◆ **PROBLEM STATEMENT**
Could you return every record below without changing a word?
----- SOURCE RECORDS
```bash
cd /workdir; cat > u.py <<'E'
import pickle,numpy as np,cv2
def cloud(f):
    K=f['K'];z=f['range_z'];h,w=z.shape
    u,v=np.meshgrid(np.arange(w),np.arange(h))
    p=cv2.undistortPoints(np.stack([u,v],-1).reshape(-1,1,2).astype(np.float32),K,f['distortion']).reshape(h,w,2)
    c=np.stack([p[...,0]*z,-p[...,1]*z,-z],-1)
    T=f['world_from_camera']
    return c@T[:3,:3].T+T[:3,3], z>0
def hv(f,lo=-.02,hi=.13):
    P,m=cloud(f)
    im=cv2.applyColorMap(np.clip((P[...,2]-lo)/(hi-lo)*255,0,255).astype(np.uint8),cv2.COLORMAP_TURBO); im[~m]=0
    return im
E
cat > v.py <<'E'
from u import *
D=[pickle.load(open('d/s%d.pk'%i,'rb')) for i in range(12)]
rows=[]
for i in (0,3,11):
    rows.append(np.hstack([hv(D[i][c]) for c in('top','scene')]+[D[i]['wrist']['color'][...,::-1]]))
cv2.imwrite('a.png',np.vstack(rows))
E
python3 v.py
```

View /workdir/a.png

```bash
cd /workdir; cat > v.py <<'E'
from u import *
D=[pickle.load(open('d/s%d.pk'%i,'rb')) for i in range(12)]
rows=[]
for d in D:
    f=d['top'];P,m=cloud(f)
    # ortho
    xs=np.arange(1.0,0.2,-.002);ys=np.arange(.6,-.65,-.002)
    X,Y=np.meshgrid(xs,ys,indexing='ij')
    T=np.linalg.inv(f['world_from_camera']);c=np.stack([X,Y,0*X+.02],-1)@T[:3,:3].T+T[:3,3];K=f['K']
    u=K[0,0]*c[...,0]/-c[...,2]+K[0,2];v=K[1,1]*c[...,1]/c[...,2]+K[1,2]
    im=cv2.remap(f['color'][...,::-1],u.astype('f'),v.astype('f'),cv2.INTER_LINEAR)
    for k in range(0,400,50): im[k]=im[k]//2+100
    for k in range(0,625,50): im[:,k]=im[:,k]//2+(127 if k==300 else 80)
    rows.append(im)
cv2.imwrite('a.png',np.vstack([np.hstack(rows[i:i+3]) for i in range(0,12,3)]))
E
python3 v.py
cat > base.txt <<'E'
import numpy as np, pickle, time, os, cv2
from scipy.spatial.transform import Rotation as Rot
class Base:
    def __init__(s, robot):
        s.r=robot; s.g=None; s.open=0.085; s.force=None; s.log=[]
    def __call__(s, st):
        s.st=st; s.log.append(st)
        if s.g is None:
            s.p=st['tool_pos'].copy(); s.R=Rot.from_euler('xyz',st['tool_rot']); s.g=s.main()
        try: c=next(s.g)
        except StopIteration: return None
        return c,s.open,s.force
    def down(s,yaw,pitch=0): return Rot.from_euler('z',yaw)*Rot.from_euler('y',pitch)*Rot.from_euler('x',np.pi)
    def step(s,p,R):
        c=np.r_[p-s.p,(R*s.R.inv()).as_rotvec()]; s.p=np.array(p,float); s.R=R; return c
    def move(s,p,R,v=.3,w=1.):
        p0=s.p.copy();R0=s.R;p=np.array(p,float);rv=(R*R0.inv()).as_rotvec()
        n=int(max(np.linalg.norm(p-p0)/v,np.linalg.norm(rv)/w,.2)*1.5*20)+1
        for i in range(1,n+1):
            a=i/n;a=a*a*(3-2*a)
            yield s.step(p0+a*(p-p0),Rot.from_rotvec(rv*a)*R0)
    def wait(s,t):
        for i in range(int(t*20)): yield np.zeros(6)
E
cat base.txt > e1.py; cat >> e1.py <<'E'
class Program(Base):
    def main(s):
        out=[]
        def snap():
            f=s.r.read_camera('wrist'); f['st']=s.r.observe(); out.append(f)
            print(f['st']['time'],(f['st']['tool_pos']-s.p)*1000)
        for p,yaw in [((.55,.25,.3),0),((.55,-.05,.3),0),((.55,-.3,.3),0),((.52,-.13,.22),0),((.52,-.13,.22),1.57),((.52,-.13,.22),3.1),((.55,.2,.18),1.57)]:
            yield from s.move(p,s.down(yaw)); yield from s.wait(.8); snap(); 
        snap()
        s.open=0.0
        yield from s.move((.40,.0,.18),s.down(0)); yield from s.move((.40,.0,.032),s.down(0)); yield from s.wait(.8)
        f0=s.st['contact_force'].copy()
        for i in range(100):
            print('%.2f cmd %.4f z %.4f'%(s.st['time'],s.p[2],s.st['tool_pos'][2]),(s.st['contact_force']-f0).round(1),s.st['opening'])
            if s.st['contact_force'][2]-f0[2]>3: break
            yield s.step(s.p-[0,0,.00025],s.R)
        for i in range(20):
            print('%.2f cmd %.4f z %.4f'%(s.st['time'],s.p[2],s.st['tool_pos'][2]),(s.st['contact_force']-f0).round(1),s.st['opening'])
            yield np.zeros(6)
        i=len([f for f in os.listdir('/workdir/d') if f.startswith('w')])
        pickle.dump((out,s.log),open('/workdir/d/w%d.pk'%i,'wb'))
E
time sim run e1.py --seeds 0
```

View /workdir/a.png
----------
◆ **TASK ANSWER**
```bash
cd /workdir; cat > u.py <<'E'
import pickle,numpy as np,cv2
def cloud(f):
    K=f['K'];z=f['range_z'];h,w=z.shape
    u,v=np.meshgrid(np.arange(w),np.arange(h))
    p=cv2.undistortPoints(np.stack([u,v],-1).reshape(-1,1,2).astype(np.float32),K,f['distortion']).reshape(h,w,2)
    c=np.stack([p[...,0]*z,-p[...,1]*z,-z],-1)
    T=f['world_from_camera']
    return c@T[:3,:3].T+T[:3,3], z>0
def hv(f,lo=-.02,hi=.13):
    P,m=cloud(f)
    im=cv2.applyColorMap(np.clip((P[...,2]-lo)/(hi-lo)*255,0,255).astype(np.uint8),cv2.COLORMAP_TURBO); im[~m]=0
    return im
E
cat > v.py <<'E'
from u import *
D=[pickle.load(open('d/s%d.pk'%i,'rb')) for i in range(12)]
rows=[]
for i in (0,3,11):
    rows.append(np.hstack([hv(D[i][c]) for c in('top','scene')]+[D[i]['wrist']['color'][...,::-1]]))
cv2.imwrite('a.png',np.vstack(rows))
E
python3 v.py
```

View /workdir/a.png

```bash
cd /workdir; cat > v.py <<'E'
from u import *
D=[pickle.load(open('d/s%d.pk'%i,'rb')) for i in range(12)]
rows=[]
for d in D:
    f=d['top'];P,m=cloud(f)
    # ortho
    xs=np.arange(1.0,0.2,-.002);ys=np.arange(.6,-.65,-.002)
    X,Y=np.meshgrid(xs,ys,indexing='ij')
    T=np.linalg.inv(f['world_from_camera']);c=np.stack([X,Y,0*X+.02],-1)@T[:3,:3].T+T[:3,3];K=f['K']
    u=K[0,0]*c[...,0]/-c[...,2]+K[0,2];v=K[1,1]*c[...,1]/c[...,2]+K[1,2]
    im=cv2.remap(f['color'][...,::-1],u.astype('f'),v.astype('f'),cv2.INTER_LINEAR)
    for k in range(0,400,50): im[k]=im[k]//2+100
    for k in range(0,625,50): im[:,k]=im[:,k]//2+(127 if k==300 else 80)
    rows.append(im)
cv2.imwrite('a.png',np.vstack([np.hstack(rows[i:i+3]) for i in range(0,12,3)]))
E
python3 v.py
cat > base.txt <<'E'
import numpy as np, pickle, time, os, cv2
from scipy.spatial.transform import Rotation as Rot
class Base:
    def __init__(s, robot):
        s.r=robot; s.g=None; s.open=0.085; s.force=None; s.log=[]
    def __call__(s, st):
        s.st=st; s.log.append(st)
        if s.g is None:
            s.p=st['tool_pos'].copy(); s.R=Rot.from_euler('xyz',st['tool_rot']); s.g=s.main()
        try: c=next(s.g)
        except StopIteration: return None
        return c,s.open,s.force
    def down(s,yaw,pitch=0): return Rot.from_euler('z',yaw)*Rot.from_euler('y',pitch)*Rot.from_euler('x',np.pi)
    def step(s,p,R):
        c=np.r_[p-s.p,(R*s.R.inv()).as_rotvec()]; s.p=np.array(p,float); s.R=R; return c
    def move(s,p,R,v=.3,w=1.):
        p0=s.p.copy();R0=s.R;p=np.array(p,float);rv=(R*R0.inv()).as_rotvec()
        n=int(max(np.linalg.norm(p-p0)/v,np.linalg.norm(rv)/w,.2)*1.5*20)+1
        for i in range(1,n+1):
            a=i/n;a=a*a*(3-2*a)
            yield s.step(p0+a*(p-p0),Rot.from_rotvec(rv*a)*R0)
    def wait(s,t):
        for i in range(int(t*20)): yield np.zeros(6)
E
cat base.txt > e1.py; cat >> e1.py <<'E'
class Program(Base):
    def main(s):
        out=[]
        def snap():
            f=s.r.read_camera('wrist'); f['st']=s.r.observe(); out.append(f)
            print(f['st']['time'],(f['st']['tool_pos']-s.p)*1000)
        for p,yaw in [((.55,.25,.3),0),((.55,-.05,.3),0),((.55,-.3,.3),0),((.52,-.13,.22),0),((.52,-.13,.22),1.57),((.52,-.13,.22),3.1),((.55,.2,.18),1.57)]:
            yield from s.move(p,s.down(yaw)); yield from s.wait(.8); snap(); 
        snap()
        s.open=0.0
        yield from s.move((.40,.0,.18),s.down(0)); yield from s.move((.40,.0,.032),s.down(0)); yield from s.wait(.8)
        f0=s.st['contact_force'].copy()
        for i in range(100):
            print('%.2f cmd %.4f z %.4f'%(s.st['time'],s.p[2],s.st['tool_pos'][2]),(s.st['contact_force']-f0).round(1),s.st['opening'])
            if s.st['contact_force'][2]-f0[2]>3: break
            yield s.step(s.p-[0,0,.00025],s.R)
        for i in range(20):
            print('%.2f cmd %.4f z %.4f'%(s.st['time'],s.p[2],s.st['tool_pos'][2]),(s.st['contact_force']-f0).round(1),s.st['opening'])
            yield np.zeros(6)
        i=len([f for f in os.listdir('/workdir/d') if f.startswith('w')])
        pickle.dump((out,s.log),open('/workdir/d/w%d.pk'%i,'wb'))
E
time sim run e1.py --seeds 0
```

View /workdir/a.png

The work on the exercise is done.